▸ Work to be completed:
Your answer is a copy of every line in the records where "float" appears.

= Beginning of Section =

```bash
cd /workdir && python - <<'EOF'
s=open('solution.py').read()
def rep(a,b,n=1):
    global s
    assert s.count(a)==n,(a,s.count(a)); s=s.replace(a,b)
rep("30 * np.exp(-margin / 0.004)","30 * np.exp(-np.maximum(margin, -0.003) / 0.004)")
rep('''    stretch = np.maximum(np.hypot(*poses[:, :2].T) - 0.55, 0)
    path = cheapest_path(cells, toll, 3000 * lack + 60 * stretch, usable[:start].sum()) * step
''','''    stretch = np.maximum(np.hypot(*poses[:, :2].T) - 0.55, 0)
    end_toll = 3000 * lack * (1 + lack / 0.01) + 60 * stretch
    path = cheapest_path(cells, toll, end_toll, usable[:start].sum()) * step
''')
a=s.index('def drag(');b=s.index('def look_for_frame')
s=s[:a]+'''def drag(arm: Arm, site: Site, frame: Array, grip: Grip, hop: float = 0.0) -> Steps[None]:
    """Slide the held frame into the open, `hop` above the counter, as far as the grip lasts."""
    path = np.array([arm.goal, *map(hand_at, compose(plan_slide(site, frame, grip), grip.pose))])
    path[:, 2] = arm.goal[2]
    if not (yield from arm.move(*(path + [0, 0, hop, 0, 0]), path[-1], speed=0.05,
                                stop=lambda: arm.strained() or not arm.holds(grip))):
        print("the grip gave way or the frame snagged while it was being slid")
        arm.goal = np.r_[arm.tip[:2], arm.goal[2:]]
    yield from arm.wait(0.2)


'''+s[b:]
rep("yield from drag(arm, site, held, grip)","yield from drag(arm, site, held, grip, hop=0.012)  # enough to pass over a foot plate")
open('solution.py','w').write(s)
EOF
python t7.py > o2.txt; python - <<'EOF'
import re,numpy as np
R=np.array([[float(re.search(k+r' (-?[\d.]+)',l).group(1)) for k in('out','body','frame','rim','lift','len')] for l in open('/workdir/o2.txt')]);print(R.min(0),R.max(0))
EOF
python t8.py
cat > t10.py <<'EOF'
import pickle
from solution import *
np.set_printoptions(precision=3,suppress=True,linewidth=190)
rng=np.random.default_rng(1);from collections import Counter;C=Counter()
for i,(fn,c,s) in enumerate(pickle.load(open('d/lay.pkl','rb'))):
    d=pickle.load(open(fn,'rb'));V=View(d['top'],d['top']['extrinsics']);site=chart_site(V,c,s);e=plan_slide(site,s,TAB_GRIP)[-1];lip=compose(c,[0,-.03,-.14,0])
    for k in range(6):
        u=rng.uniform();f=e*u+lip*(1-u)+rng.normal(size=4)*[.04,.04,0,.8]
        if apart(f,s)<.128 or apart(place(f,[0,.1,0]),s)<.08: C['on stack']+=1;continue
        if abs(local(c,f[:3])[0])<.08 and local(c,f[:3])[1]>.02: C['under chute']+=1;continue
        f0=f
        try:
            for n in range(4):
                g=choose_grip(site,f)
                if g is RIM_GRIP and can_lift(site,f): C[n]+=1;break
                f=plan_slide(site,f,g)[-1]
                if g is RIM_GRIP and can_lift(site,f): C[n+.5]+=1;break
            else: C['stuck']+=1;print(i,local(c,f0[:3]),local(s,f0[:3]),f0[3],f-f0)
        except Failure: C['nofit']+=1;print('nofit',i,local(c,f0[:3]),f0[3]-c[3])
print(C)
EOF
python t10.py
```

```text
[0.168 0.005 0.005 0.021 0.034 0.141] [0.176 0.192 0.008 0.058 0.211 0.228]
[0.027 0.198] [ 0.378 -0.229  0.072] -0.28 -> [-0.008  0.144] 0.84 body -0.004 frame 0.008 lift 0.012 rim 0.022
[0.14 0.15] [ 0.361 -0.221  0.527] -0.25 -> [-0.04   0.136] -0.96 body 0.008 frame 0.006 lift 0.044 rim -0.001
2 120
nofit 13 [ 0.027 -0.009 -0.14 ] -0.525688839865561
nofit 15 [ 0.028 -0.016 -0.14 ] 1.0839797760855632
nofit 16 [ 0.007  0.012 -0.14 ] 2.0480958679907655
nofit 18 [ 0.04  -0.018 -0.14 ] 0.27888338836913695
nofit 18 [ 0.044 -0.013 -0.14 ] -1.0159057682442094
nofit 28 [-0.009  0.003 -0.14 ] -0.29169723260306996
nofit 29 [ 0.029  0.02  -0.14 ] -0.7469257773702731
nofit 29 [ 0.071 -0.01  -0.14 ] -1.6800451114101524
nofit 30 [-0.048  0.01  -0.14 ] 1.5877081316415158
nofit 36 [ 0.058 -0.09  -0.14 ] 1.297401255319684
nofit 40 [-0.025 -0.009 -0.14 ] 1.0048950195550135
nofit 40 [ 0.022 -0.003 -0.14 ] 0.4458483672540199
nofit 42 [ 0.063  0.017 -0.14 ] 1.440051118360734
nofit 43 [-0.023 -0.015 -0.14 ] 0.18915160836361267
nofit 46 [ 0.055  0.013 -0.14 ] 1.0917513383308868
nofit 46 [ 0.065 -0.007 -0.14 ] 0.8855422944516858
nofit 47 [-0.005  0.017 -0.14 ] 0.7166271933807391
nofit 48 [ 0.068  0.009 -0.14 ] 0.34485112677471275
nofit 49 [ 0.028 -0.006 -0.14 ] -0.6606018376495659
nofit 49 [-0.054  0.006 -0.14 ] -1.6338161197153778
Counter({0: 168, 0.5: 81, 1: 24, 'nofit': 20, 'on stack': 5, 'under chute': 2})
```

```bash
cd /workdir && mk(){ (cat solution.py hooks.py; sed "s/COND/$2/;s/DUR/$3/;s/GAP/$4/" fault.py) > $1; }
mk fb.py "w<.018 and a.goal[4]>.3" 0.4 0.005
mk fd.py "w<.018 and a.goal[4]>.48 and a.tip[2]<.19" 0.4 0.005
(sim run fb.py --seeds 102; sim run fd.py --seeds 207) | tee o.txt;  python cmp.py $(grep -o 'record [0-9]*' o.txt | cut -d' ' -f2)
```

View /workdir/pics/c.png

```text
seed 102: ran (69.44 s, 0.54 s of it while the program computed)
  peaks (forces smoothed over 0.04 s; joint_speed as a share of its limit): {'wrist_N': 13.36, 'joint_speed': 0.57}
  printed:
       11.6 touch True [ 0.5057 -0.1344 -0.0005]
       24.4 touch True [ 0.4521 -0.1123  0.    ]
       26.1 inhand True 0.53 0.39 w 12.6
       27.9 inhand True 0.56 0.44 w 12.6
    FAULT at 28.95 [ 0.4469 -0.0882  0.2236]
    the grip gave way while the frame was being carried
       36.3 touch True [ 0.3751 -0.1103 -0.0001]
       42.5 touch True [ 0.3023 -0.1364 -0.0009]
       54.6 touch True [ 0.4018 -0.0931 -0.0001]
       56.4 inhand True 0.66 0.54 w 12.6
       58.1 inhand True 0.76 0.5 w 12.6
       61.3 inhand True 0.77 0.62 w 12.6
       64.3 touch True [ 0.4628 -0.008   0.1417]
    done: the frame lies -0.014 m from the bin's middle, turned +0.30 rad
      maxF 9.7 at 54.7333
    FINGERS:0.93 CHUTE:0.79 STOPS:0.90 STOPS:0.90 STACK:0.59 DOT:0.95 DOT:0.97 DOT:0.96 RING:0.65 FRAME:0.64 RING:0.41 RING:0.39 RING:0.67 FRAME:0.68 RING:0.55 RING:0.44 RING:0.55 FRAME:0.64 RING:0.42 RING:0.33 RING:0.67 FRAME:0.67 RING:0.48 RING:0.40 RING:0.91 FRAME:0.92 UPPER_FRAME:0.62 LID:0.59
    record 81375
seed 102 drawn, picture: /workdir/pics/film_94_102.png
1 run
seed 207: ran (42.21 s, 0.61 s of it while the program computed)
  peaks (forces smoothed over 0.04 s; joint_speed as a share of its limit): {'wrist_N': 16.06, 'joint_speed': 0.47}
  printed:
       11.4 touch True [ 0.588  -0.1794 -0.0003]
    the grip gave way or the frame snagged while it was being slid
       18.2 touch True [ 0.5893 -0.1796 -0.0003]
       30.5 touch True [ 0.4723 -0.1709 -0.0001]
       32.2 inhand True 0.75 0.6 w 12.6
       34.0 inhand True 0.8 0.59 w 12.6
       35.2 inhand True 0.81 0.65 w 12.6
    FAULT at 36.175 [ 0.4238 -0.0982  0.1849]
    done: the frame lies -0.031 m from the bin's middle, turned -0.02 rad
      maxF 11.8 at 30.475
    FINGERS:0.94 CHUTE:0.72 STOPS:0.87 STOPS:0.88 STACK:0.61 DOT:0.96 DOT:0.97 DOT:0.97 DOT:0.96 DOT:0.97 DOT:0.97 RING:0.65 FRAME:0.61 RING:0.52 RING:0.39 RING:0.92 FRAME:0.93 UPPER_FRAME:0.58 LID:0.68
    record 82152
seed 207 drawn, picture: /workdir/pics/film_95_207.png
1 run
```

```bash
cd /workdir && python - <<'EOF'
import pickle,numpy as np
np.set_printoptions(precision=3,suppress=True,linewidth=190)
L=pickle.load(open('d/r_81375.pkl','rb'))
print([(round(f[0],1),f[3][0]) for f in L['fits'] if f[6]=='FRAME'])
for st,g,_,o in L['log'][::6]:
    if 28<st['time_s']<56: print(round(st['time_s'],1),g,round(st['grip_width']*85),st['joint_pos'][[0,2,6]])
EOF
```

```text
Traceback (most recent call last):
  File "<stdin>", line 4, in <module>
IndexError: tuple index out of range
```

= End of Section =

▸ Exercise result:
s=s[:a]+'''def drag(arm: Arm, site: Site, frame: Array, grip: Grip, hop: float = 0.0) -> Steps[None]:
R=np.array([[float(re.search(k+r' (-?[\d.]+)',l).group(1)) for k in('out','body','frame','rim','lift','len')] for l in open('/workdir/o2.txt')]);print(R.min(0),R.max(0))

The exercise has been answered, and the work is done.